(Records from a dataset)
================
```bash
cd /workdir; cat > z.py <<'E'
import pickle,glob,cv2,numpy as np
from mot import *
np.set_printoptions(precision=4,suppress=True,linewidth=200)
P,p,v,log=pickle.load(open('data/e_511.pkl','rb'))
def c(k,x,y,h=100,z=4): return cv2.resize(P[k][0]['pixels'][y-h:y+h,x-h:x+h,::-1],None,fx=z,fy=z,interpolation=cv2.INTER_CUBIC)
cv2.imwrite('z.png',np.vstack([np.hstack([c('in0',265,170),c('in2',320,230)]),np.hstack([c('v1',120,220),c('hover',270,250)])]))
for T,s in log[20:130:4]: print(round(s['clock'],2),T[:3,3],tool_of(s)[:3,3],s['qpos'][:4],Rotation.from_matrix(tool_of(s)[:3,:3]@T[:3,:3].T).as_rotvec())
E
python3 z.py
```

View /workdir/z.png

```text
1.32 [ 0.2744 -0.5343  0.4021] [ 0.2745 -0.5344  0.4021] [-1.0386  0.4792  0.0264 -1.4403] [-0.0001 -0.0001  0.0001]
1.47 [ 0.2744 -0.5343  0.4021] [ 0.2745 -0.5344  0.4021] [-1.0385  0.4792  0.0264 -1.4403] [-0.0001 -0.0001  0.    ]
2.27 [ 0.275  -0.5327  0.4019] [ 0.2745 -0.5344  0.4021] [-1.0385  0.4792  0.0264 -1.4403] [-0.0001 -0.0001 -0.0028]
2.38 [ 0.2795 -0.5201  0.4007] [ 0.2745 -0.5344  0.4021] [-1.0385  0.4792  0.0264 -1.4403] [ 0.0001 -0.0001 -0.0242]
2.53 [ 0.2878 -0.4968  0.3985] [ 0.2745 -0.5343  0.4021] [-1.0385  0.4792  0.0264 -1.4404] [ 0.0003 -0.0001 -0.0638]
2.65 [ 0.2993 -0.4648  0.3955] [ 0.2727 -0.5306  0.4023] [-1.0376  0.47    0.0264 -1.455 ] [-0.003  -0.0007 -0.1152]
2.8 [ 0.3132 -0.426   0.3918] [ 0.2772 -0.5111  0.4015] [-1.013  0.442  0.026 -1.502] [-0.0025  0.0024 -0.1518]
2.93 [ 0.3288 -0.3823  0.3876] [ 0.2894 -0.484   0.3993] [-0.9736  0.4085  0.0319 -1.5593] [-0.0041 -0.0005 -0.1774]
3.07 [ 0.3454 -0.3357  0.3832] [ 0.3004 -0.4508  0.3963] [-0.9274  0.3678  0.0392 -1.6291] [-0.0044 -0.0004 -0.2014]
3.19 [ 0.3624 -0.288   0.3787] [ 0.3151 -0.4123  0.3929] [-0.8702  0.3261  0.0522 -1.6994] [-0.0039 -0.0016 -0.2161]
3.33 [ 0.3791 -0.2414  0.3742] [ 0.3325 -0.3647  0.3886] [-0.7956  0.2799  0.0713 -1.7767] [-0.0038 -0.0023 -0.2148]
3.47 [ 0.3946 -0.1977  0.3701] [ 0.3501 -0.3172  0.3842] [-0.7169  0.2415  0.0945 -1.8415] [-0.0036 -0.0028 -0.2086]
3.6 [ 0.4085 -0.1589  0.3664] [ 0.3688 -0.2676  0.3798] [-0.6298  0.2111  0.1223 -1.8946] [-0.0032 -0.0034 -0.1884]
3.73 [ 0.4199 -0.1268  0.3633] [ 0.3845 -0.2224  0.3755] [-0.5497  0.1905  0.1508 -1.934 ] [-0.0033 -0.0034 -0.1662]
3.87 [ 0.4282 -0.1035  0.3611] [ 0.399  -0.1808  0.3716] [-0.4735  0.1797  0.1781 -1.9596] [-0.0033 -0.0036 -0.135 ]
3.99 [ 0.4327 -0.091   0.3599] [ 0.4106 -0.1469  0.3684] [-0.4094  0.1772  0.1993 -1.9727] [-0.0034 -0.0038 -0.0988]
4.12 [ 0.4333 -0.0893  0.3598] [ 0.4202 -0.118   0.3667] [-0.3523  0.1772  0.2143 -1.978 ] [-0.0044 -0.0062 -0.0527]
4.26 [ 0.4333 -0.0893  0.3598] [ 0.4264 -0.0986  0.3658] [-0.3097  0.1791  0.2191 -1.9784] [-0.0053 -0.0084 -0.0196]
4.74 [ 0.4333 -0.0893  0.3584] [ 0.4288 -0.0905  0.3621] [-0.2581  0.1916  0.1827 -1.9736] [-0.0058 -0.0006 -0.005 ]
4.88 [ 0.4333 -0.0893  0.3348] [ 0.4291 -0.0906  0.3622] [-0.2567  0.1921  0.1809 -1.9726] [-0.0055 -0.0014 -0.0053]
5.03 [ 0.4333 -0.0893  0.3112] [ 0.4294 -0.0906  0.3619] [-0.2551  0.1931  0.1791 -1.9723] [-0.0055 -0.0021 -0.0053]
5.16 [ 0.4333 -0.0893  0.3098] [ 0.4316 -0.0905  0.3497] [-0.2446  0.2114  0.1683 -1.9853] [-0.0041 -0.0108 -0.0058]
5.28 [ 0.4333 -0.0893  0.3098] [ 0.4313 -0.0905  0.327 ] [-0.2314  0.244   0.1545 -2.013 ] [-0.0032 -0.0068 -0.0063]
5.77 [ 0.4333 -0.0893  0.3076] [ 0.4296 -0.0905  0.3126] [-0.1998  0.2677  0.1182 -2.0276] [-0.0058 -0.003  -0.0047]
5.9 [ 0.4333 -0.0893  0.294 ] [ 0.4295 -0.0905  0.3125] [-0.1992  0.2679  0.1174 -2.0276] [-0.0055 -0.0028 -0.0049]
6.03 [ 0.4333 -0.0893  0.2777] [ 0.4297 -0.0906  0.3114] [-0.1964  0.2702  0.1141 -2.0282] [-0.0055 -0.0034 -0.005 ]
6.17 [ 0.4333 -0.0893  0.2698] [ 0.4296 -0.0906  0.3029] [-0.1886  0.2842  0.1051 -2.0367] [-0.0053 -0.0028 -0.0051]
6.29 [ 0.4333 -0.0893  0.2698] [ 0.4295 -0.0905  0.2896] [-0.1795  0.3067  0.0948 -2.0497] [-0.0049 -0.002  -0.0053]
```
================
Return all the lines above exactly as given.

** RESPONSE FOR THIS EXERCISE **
```bash
cd /workdir; cat > z.py <<'E'
import pickle,glob,cv2,numpy as np
from mot import *
np.set_printoptions(precision=4,suppress=True,linewidth=200)
P,p,v,log=pickle.load(open('data/e_511.pkl','rb'))
def c(k,x,y,h=100,z=4): return cv2.resize(P[k][0]['pixels'][y-h:y+h,x-h:x+h,::-1],None,fx=z,fy=z,interpolation=cv2.INTER_CUBIC)
cv2.imwrite('z.png',np.vstack([np.hstack([c('in0',265,170),c('in2',320,230)]),np.hstack([c('v1',120,220),c('hover',270,250)])]))
for T,s in log[20:130:4]: print(round(s['clock'],2),T[:3,3],tool_of(s)[:3,3],s['qpos'][:4],Rotation.from_matrix(tool_of(s)[:3,:3]@T[:3,:3].T).as_rotvec())
E
python3 z.py
```

View /workdir/z.png

```text
1.32 [ 0.2744 -0.5343  0.4021] [ 0.2745 -0.5344  0.4021] [-1.0386  0.4792  0.0264 -1.4403] [-0.0001 -0.0001  0.0001]
1.47 [ 0.2744 -0.5343  0.4021] [ 0.2745 -0.5344  0.4021] [-1.0385  0.4792  0.0264 -1.4403] [-0.0001 -0.0001  0.    ]
2.27 [ 0.275  -0.5327  0.4019] [ 0.2745 -0.5344  0.4021] [-1.0385  0.4792  0.0264 -1.4403] [-0.0001 -0.0001 -0.0028]
2.38 [ 0.2795 -0.5201  0.4007] [ 0.2745 -0.5344  0.4021] [-1.0385  0.4792  0.0264 -1.4403] [ 0.0001 -0.0001 -0.0242]
2.53 [ 0.2878 -0.4968  0.3985] [ 0.2745 -0.5343  0.4021] [-1.0385  0.4792  0.0264 -1.4404] [ 0.0003 -0.0001 -0.0638]
2.65 [ 0.2993 -0.4648  0.3955] [ 0.2727 -0.5306  0.4023] [-1.0376  0.47    0.0264 -1.455 ] [-0.003  -0.0007 -0.1152]
2.8 [ 0.3132 -0.426   0.3918] [ 0.2772 -0.5111  0.4015] [-1.013  0.442  0.026 -1.502] [-0.0025  0.0024 -0.1518]
2.93 [ 0.3288 -0.3823  0.3876] [ 0.2894 -0.484   0.3993] [-0.9736  0.4085  0.0319 -1.5593] [-0.0041 -0.0005 -0.1774]
3.07 [ 0.3454 -0.3357  0.3832] [ 0.3004 -0.4508  0.3963] [-0.9274  0.3678  0.0392 -1.6291] [-0.0044 -0.0004 -0.2014]
3.19 [ 0.3624 -0.288   0.3787] [ 0.3151 -0.4123  0.3929] [-0.8702  0.3261  0.0522 -1.6994] [-0.0039 -0.0016 -0.2161]
3.33 [ 0.3791 -0.2414  0.3742] [ 0.3325 -0.3647  0.3886] [-0.7956  0.2799  0.0713 -1.7767] [-0.0038 -0.0023 -0.2148]
3.47 [ 0.3946 -0.1977  0.3701] [ 0.3501 -0.3172  0.3842] [-0.7169  0.2415  0.0945 -1.8415] [-0.0036 -0.0028 -0.2086]
3.6 [ 0.4085 -0.1589  0.3664] [ 0.3688 -0.2676  0.3798] [-0.6298  0.2111  0.1223 -1.8946] [-0.0032 -0.0034 -0.1884]
3.73 [ 0.4199 -0.1268  0.3633] [ 0.3845 -0.2224  0.3755] [-0.5497  0.1905  0.1508 -1.934 ] [-0.0033 -0.0034 -0.1662]
3.87 [ 0.4282 -0.1035  0.3611] [ 0.399  -0.1808  0.3716] [-0.4735  0.1797  0.1781 -1.9596] [-0.0033 -0.0036 -0.135 ]
3.99 [ 0.4327 -0.091   0.3599] [ 0.4106 -0.1469  0.3684] [-0.4094  0.1772  0.1993 -1.9727] [-0.0034 -0.0038 -0.0988]
4.12 [ 0.4333 -0.0893  0.3598] [ 0.4202 -0.118   0.3667] [-0.3523  0.1772  0.2143 -1.978 ] [-0.0044 -0.0062 -0.0527]
4.26 [ 0.4333 -0.0893  0.3598] [ 0.4264 -0.0986  0.3658] [-0.3097  0.1791  0.2191 -1.9784] [-0.0053 -0.0084 -0.0196]
4.74 [ 0.4333 -0.0893  0.3584] [ 0.4288 -0.0905  0.3621] [-0.2581  0.1916  0.1827 -1.9736] [-0.0058 -0.0006 -0.005 ]
4.88 [ 0.4333 -0.0893  0.3348] [ 0.4291 -0.0906  0.3622] [-0.2567  0.1921  0.1809 -1.9726] [-0.0055 -0.0014 -0.0053]
5.03 [ 0.4333 -0.0893  0.3112] [ 0.4294 -0.0906  0.3619] [-0.2551  0.1931  0.1791 -1.9723] [-0.0055 -0.0021 -0.0053]
5.16 [ 0.4333 -0.0893  0.3098] [ 0.4316 -0.0905  0.3497] [-0.2446  0.2114  0.1683 -1.9853] [-0.0041 -0.0108 -0.0058]
5.28 [ 0.4333 -0.0893  0.3098] [ 0.4313 -0.0905  0.327 ] [-0.2314  0.244   0.1545 -2.013 ] [-0.0032 -0.0068 -0.0063]
5.77 [ 0.4333 -0.0893  0.3076] [ 0.4296 -0.0905  0.3126] [-0.1998  0.2677  0.1182 -2.0276] [-0.0058 -0.003  -0.0047]
5.9 [ 0.4333 -0.0893  0.294 ] [ 0.4295 -0.0905  0.3125] [-0.1992  0.2679  0.1174 -2.0276] [-0.0055 -0.0028 -0.0049]
6.03 [ 0.4333 -0.0893  0.2777] [ 0.4297 -0.0906  0.3114] [-0.1964  0.2702  0.1141 -2.0282] [-0.0055 -0.0034 -0.005 ]
6.17 [ 0.4333 -0.0893  0.2698] [ 0.4296 -0.0906  0.3029] [-0.1886  0.2842  0.1051 -2.0367] [-0.0053 -0.0028 -0.0051]
6.29 [ 0.4333 -0.0893  0.2698] [ 0.4295 -0.0905  0.2896] [-0.1795  0.3067  0.0948 -2.0497] [-0.0049 -0.002  -0.0053]
```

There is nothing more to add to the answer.